子たちよ、わたしがあなたがたに書いているのは、イエスの名によってあなたがたの罪が赦されているからである。 父たちよ、わたしがあなたがたに書いているのは、あなたがたが、初めから存在なさる方を知っているからである。若者たちよ、わたしがあなたがたに書いているのは、あなたがたが悪い者に打ち勝ったからである。 子供たちよ、わたしがあなたがたに書いているのは、あなたがたが御父を知っているからである。父たちよ、わたしがあなたがたに書いているのは、あなたがたが、初めから存在なさる方を知っているからである。若者たちよ、わたしがあなたがたに書いているのは、あなたがたが強く、神の言葉があなたがたの内にいつもあり、あなたがたが悪い者に打ち勝ったからである。(12-14)

ヨハネは、子たちよ、父たちよ、若者たちよと言葉を変えて呼びかけています。この時代の教会には既に、何十年もの間信仰を保ち忠実に主の体に仕えてきた人々(父たち)、彼らから信仰を継承してすでに多くの働きを担っている人々(若者たち)、そして信仰を持って間もない人々(子たち)がバランス良く存在していたのです。ここで私達が確認できることは、1)イエスの名によって私達の罪が赦されている、2)私達はイエスキリストを初めから存在する方として知っている、3)私達は強く、悪い者に打ち勝った、4)私達は御父を知っている、5)神様の言葉が私達の内にいつもある、ということです。教会の強さはここにあります。そしてあなたがその一部であるなら、その強さはあなたのものでもあるのです。もっと健康に、強くなりたいなら、これらのことを魂に刻み付けることです。

2) 「世を愛さず、神様を愛する」の真意 (15-17)

私達がこの強さを保つために、このテキストの最後の部分でヨハネは大切な忠告をしています。15-17節を読みましょう。

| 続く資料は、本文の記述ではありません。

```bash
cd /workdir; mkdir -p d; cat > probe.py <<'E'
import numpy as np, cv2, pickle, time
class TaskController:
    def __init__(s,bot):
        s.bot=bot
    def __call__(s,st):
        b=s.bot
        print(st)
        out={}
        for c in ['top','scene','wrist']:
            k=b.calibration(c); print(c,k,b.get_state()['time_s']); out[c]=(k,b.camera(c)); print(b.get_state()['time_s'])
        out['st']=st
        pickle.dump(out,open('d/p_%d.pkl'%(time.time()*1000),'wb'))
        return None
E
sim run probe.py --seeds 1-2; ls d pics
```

世も世にあるものも、愛してはいけません。世を愛する人がいれば、御父への愛はその人の内にありません。 なぜなら、すべて世にあるもの、肉の欲、目の欲、生活のおごりは、御父から出ないで、世から出るからです。 世も世にある欲も、過ぎ去って行きます。しかし、神の御心を行う人は永遠に生き続けます。(15-17)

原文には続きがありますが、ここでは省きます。